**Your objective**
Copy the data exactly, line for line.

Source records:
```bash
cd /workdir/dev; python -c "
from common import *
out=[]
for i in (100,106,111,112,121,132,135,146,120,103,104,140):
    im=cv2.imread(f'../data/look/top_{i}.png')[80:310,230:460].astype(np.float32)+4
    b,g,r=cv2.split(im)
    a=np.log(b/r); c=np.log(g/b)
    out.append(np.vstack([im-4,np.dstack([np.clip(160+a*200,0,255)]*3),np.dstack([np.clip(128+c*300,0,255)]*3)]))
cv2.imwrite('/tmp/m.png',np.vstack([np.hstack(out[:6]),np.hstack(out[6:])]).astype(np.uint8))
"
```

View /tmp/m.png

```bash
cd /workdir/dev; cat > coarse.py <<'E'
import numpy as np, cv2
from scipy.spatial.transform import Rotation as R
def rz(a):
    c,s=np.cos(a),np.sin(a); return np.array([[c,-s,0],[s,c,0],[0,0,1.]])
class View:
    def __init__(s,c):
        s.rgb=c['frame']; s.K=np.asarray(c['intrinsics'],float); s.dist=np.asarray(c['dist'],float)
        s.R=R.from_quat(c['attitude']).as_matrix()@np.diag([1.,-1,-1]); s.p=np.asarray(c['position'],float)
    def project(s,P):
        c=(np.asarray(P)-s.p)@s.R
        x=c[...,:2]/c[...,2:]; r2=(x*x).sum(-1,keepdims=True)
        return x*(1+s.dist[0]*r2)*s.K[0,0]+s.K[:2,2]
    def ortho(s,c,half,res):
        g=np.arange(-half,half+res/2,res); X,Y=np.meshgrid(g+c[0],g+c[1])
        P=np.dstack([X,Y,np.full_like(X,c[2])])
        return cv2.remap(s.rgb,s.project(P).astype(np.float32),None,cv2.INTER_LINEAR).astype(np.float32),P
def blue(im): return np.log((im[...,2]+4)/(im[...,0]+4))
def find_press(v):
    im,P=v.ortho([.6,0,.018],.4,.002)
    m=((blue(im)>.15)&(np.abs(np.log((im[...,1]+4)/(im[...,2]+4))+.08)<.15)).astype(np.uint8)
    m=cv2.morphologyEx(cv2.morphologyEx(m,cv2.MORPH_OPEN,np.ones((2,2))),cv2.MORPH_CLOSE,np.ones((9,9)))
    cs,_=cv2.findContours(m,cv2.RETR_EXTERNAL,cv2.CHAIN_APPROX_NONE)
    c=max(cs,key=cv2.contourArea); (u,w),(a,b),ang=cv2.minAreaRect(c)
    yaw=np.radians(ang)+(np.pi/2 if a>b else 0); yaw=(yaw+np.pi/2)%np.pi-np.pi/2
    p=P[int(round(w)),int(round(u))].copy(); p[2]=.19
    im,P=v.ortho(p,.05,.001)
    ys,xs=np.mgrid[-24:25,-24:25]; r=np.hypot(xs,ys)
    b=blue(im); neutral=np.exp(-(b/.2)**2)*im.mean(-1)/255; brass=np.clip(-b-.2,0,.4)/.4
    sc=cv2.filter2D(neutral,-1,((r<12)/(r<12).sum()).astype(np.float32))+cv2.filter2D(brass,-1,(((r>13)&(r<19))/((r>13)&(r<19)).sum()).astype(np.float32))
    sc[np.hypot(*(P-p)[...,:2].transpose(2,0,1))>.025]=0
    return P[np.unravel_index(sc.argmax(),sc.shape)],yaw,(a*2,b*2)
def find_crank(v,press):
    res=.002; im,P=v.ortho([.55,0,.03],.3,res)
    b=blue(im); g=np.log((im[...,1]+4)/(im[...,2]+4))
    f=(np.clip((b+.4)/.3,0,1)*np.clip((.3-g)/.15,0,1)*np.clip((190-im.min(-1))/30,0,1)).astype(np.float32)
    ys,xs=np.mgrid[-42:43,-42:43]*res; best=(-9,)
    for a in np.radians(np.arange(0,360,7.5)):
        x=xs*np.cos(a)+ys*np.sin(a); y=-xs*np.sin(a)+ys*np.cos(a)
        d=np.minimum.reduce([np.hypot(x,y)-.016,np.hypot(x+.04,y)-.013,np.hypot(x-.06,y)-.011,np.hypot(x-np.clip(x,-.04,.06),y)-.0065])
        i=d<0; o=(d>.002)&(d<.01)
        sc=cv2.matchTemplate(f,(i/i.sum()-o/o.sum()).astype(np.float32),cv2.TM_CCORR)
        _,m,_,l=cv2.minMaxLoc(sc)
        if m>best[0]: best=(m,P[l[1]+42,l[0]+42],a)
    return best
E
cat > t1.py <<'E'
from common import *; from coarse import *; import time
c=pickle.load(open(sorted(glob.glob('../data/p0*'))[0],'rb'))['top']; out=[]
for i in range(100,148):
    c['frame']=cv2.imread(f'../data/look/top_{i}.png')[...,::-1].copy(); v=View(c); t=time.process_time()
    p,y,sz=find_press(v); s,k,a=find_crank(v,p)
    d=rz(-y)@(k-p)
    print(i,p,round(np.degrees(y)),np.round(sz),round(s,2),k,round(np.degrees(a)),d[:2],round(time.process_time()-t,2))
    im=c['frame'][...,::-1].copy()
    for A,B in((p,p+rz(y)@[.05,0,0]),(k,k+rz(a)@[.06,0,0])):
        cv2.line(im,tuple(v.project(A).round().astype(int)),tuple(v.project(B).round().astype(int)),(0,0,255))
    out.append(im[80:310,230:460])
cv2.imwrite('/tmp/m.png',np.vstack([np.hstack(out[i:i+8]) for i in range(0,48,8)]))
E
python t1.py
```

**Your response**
```bash
cd /workdir/dev; python -c "
from common import *
out=[]
for i in (100,106,111,112,121,132,135,146,120,103,104,140):
    im=cv2.imread(f'../data/look/top_{i}.png')[80:310,230:460].astype(np.float32)+4
    b,g,r=cv2.split(im)
    a=np.log(b/r); c=np.log(g/b)
    out.append(np.vstack([im-4,np.dstack([np.clip(160+a*200,0,255)]*3),np.dstack([np.clip(128+c*300,0,255)]*3)]))
cv2.imwrite('/tmp/m.png',np.vstack([np.hstack(out[:6]),np.hstack(out[6:])]).astype(np.uint8))
"
```

View /tmp/m.png

```bash
cd /workdir/dev; cat > coarse.py <<'E'
import numpy as np, cv2
from scipy.spatial.transform import Rotation as R
def rz(a):
    c,s=np.cos(a),np.sin(a); return np.array([[c,-s,0],[s,c,0],[0,0,1.]])
class View:
    def __init__(s,c):
        s.rgb=c['frame']; s.K=np.asarray(c['intrinsics'],float); s.dist=np.asarray(c['dist'],float)
        s.R=R.from_quat(c['attitude']).as_matrix()@np.diag([1.,-1,-1]); s.p=np.asarray(c['position'],float)
    def project(s,P):
        c=(np.asarray(P)-s.p)@s.R
        x=c[...,:2]/c[...,2:]; r2=(x*x).sum(-1,keepdims=True)
        return x*(1+s.dist[0]*r2)*s.K[0,0]+s.K[:2,2]
    def ortho(s,c,half,res):
        g=np.arange(-half,half+res/2,res); X,Y=np.meshgrid(g+c[0],g+c[1])
        P=np.dstack([X,Y,np.full_like(X,c[2])])
        return cv2.remap(s.rgb,s.project(P).astype(np.float32),None,cv2.INTER_LINEAR).astype(np.float32),P
def blue(im): return np.log((im[...,2]+4)/(im[...,0]+4))
def find_press(v):
    im,P=v.ortho([.6,0,.018],.4,.002)
    m=((blue(im)>.15)&(np.abs(np.log((im[...,1]+4)/(im[...,2]+4))+.08)<.15)).astype(np.uint8)
    m=cv2.morphologyEx(cv2.morphologyEx(m,cv2.MORPH_OPEN,np.ones((2,2))),cv2.MORPH_CLOSE,np.ones((9,9)))
    cs,_=cv2.findContours(m,cv2.RETR_EXTERNAL,cv2.CHAIN_APPROX_NONE)
    c=max(cs,key=cv2.contourArea); (u,w),(a,b),ang=cv2.minAreaRect(c)
    yaw=np.radians(ang)+(np.pi/2 if a>b else 0); yaw=(yaw+np.pi/2)%np.pi-np.pi/2
    p=P[int(round(w)),int(round(u))].copy(); p[2]=.19
    im,P=v.ortho(p,.05,.001)
    ys,xs=np.mgrid[-24:25,-24:25]; r=np.hypot(xs,ys)
    b=blue(im); neutral=np.exp(-(b/.2)**2)*im.mean(-1)/255; brass=np.clip(-b-.2,0,.4)/.4
    sc=cv2.filter2D(neutral,-1,((r<12)/(r<12).sum()).astype(np.float32))+cv2.filter2D(brass,-1,(((r>13)&(r<19))/((r>13)&(r<19)).sum()).astype(np.float32))
    sc[np.hypot(*(P-p)[...,:2].transpose(2,0,1))>.025]=0
    return P[np.unravel_index(sc.argmax(),sc.shape)],yaw,(a*2,b*2)
def find_crank(v,press):
    res=.002; im,P=v.ortho([.55,0,.03],.3,res)
    b=blue(im); g=np.log((im[...,1]+4)/(im[...,2]+4))
    f=(np.clip((b+.4)/.3,0,1)*np.clip((.3-g)/.15,0,1)*np.clip((190-im.min(-1))/30,0,1)).astype(np.float32)
    ys,xs=np.mgrid[-42:43,-42:43]*res; best=(-9,)
    for a in np.radians(np.arange(0,360,7.5)):
        x=xs*np.cos(a)+ys*np.sin(a); y=-xs*np.sin(a)+ys*np.cos(a)
        d=np.minimum.reduce([np.hypot(x,y)-.016,np.hypot(x+.04,y)-.013,np.hypot(x-.06,y)-.011,np.hypot(x-np.clip(x,-.04,.06),y)-.0065])
        i=d<0; o=(d>.002)&(d<.01)
        sc=cv2.matchTemplate(f,(i/i.sum()-o/o.sum()).astype(np.float32),cv2.TM_CCORR)
        _,m,_,l=cv2.minMaxLoc(sc)
        if m>best[0]: best=(m,P[l[1]+42,l[0]+42],a)
    return best
E
cat > t1.py <<'E'
from common import *; from coarse import *; import time
c=pickle.load(open(sorted(glob.glob('../data/p0*'))[0],'rb'))['top']; out=[]
for i in range(100,148):
    c['frame']=cv2.imread(f'../data/look/top_{i}.png')[...,::-1].copy(); v=View(c); t=time.process_time()
    p,y,sz=find_press(v); s,k,a=find_crank(v,p)
    d=rz(-y)@(k-p)
    print(i,p,round(np.degrees(y)),np.round(sz),round(s,2),k,round(np.degrees(a)),d[:2],round(time.process_time()-t,2))
    im=c['frame'][...,::-1].copy()
    for A,B in((p,p+rz(y)@[.05,0,0]),(k,k+rz(a)@[.06,0,0])):
        cv2.line(im,tuple(v.project(A).round().astype(int)),tuple(v.project(B).round().astype(int)),(0,0,255))
    out.append(im[80:310,230:460])
cv2.imwrite('/tmp/m.png',np.vstack([np.hstack(out[i:i+8]) for i in range(0,48,8)]))
E
python t1.py
```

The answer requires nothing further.